Quelles leçons en tirer ? Léon Bloy, écrivain réactionnaire s’il en fut, a dit « Faire la charité autour de soi ? Question de périmètre  ! ». L’une des tâches principales des progressistes souhaitant amadouer des conservateurs est d’élargir leur périmètre, afin qu’ils acceptent d’inclure non seulement leur famille ou leur tribu ou leur nation dans le cercle des personnes dignes de respect, d’aide et de compassion, mais le monde entier. Une autre, plus vaste et plus difficile encore, consiste à entrer au conservatoire. Mais pas pour apprendre à jouer du pipeau.

Nestor Potkine


[1Édition Vintage, 2013

[2On lira avec profit, à ce sujet, de Ruwen Ogier L’Éthique aujourd’hui, maximalistes et minimalistes, Folio. Les « minimalistes » sont des progressistes qui veulent limiter le discours moral, et surtout les normes légales, de la morale à l’axe bienfaisance/malfaisance, les « maximalistes » sont les Trumpolâtres de tout poil qui jugent que la prison est encore trop bonne pour les masturbateurs, ou, dit dans les termes de Haidt, qui jugent que l’action publique dans le domaine de la morale doit surveiller et légiférer en fonction des cinq axes.
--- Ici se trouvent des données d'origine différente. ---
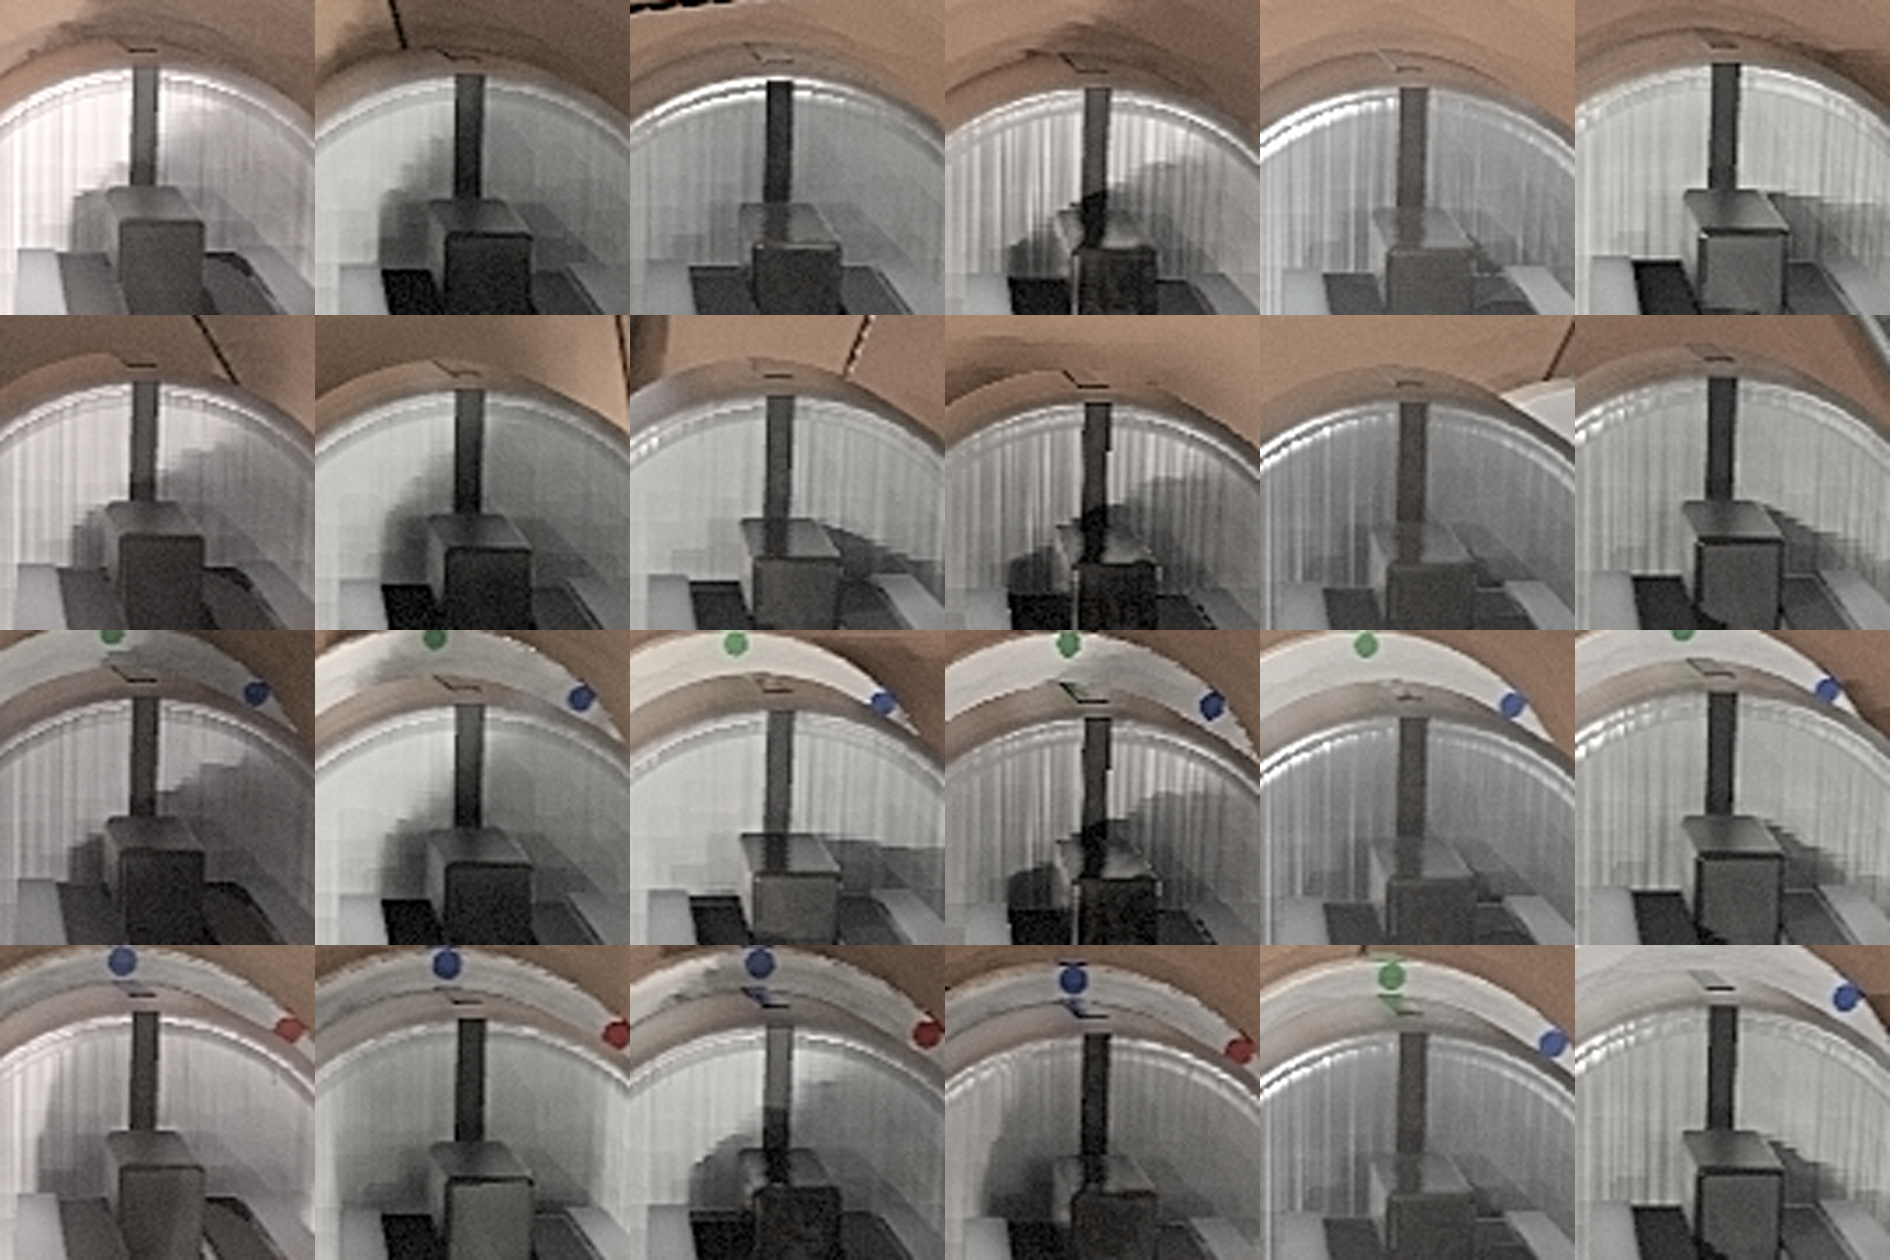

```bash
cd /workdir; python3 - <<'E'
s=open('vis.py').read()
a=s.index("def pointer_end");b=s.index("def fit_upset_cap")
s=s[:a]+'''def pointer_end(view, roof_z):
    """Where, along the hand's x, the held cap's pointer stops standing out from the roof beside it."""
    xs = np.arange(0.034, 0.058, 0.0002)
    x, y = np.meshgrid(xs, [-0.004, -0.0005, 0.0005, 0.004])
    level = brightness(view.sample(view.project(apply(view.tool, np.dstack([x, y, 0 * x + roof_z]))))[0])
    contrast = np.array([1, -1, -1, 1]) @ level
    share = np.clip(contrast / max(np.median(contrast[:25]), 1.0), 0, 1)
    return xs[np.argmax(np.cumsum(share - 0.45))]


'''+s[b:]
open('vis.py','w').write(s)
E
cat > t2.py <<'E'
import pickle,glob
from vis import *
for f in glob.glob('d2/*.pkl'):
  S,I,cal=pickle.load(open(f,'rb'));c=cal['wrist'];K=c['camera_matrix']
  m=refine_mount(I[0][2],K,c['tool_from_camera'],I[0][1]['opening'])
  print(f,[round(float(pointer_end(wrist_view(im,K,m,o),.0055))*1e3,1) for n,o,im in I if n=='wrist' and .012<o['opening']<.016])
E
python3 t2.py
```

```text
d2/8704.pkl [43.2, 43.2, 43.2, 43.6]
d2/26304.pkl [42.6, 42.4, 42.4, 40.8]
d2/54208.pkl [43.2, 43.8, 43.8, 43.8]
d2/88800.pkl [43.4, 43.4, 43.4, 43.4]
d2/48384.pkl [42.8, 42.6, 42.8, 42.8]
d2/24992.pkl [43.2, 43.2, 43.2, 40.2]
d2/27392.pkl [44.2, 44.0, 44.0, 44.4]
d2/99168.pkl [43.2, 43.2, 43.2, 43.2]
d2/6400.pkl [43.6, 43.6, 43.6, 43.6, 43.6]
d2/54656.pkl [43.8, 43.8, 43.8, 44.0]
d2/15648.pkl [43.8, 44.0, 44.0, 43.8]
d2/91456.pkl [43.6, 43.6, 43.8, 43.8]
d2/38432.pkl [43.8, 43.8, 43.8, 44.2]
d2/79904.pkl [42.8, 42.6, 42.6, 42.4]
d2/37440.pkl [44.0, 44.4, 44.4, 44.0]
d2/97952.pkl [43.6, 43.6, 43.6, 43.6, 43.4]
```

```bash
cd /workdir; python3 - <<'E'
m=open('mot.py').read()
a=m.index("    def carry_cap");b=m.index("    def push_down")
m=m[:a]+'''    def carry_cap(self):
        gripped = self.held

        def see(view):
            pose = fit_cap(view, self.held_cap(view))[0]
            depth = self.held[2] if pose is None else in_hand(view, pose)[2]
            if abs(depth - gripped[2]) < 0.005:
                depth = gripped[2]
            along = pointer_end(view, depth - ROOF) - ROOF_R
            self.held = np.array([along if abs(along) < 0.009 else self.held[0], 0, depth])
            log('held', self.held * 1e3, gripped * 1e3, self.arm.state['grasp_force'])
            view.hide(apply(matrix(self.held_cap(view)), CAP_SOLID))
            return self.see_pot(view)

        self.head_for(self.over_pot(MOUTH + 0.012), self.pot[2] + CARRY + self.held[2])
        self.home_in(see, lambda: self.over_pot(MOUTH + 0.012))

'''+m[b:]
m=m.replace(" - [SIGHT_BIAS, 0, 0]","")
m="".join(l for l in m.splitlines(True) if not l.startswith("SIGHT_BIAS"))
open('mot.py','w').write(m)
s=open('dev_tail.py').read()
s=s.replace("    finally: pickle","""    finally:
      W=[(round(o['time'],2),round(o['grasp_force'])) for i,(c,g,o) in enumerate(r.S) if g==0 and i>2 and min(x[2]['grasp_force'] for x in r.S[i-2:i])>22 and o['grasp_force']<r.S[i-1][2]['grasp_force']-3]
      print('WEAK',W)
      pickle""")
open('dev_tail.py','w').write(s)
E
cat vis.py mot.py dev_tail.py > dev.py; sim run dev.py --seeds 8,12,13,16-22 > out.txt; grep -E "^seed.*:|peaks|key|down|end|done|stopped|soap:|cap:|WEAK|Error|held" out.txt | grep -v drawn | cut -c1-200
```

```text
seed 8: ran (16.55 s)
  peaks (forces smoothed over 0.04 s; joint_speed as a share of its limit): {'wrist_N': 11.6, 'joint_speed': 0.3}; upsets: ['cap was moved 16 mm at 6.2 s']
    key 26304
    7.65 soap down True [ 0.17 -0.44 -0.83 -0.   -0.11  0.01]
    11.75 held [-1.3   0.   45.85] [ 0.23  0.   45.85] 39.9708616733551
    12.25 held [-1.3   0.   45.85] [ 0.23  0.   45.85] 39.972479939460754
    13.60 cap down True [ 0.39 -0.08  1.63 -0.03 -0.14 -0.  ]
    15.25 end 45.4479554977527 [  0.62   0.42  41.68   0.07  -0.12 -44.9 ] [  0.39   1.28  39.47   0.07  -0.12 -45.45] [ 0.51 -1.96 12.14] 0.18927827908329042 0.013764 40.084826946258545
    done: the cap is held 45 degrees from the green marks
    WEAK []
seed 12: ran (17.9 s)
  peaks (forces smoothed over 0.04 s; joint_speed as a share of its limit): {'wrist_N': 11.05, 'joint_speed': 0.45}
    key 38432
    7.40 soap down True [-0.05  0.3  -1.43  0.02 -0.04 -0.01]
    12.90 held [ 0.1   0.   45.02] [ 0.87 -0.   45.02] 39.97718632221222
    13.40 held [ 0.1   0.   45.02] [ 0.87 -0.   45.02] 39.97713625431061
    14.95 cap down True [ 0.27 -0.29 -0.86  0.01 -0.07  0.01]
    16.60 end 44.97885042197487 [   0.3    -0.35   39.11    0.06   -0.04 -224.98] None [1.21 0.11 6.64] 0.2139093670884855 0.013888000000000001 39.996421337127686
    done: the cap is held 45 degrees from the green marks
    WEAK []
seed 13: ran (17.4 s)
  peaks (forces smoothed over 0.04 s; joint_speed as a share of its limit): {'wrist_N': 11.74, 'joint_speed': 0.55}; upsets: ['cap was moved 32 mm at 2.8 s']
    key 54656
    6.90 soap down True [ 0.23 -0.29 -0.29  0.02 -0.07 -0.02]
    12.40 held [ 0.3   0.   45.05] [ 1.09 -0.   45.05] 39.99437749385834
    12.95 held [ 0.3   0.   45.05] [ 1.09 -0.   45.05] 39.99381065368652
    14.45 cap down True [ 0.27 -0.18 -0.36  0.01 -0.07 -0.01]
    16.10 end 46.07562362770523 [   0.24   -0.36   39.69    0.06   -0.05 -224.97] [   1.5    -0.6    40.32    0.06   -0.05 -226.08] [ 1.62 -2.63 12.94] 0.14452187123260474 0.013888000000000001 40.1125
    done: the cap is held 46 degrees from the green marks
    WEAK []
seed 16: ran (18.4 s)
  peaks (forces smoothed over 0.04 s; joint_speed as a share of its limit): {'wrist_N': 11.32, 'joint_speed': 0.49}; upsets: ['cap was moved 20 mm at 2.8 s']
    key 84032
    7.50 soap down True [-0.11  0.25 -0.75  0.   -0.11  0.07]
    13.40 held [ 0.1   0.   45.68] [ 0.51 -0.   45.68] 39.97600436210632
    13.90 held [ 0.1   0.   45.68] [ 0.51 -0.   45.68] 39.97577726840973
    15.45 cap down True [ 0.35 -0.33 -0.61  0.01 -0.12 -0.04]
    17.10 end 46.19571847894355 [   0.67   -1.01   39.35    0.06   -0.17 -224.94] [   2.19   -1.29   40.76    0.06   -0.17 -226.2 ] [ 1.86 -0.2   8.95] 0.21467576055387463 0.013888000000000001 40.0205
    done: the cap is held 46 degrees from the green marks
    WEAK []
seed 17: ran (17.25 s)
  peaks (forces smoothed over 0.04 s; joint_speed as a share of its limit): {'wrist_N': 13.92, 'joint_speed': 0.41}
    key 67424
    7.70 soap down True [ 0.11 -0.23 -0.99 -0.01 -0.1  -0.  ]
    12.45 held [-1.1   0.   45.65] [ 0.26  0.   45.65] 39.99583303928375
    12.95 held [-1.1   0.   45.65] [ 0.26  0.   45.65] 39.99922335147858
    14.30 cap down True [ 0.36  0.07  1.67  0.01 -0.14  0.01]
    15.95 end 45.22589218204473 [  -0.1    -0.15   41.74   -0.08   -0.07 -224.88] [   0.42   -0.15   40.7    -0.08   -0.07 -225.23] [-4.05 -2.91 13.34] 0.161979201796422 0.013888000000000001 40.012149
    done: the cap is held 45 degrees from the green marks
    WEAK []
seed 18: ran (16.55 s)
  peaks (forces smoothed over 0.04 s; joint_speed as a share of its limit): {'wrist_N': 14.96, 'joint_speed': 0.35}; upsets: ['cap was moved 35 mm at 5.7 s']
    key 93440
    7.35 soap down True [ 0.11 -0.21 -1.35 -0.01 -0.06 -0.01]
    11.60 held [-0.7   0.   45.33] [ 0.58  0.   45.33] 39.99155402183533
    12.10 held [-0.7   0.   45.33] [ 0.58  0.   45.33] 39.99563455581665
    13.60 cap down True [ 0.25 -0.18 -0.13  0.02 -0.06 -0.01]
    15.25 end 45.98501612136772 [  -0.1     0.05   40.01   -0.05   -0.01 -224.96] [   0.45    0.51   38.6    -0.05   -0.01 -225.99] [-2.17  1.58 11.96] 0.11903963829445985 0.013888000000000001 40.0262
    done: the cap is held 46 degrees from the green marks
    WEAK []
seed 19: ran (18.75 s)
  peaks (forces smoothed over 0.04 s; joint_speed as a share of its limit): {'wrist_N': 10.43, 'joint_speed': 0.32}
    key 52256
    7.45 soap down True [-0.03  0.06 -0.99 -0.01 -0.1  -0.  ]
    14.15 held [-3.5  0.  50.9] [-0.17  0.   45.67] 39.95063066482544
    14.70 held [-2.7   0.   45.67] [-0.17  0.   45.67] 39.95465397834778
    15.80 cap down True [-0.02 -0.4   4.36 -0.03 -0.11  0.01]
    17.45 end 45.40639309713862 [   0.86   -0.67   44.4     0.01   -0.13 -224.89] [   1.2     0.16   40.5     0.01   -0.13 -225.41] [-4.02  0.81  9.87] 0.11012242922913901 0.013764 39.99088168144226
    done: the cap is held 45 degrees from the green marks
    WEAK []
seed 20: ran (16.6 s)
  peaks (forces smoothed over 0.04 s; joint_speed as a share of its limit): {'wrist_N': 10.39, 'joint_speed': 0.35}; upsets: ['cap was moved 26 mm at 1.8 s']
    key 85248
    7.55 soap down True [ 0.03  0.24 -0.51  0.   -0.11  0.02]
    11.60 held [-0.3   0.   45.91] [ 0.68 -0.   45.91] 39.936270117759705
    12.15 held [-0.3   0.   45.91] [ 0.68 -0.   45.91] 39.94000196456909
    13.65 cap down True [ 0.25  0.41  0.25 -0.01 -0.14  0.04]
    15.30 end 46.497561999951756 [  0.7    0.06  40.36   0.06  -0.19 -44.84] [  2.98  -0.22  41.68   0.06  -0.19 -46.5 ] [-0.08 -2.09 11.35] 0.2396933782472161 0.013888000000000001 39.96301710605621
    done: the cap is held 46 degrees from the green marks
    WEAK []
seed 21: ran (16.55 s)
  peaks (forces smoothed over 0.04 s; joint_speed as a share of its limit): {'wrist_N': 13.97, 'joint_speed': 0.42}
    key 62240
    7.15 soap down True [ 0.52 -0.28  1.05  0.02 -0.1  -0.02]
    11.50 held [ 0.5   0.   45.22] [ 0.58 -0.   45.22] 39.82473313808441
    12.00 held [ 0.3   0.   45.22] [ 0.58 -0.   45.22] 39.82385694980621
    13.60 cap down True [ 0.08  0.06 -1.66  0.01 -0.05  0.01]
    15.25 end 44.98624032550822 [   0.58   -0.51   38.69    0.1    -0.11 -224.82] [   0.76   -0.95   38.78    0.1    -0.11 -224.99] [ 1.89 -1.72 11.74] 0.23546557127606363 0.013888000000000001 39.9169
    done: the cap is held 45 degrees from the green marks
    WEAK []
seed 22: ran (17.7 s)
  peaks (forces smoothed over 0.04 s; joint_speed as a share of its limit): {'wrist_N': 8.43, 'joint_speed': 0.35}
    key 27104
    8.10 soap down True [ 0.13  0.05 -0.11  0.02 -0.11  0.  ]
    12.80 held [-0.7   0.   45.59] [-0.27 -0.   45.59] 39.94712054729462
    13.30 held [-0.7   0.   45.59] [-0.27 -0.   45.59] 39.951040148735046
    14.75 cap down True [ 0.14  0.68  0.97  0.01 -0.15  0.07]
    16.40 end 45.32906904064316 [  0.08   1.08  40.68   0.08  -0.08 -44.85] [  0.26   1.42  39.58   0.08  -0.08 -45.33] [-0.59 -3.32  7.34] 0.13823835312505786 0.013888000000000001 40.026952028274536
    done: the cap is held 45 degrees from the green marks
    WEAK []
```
[3C’est le nez, comme chacun sait, qui se charge d’identifier la mortadelle, la choucroute ou l’ananas.

[4Présent dans le lait maternel, le bouillon d’algues, le thé vert, les fromages, les poissons, beaucoup de légumes et de viandes, le goût unami est souvent dû à la présence de glutamate. Le mot est japonais, parce que cette saveur a été identifié par des Japonais.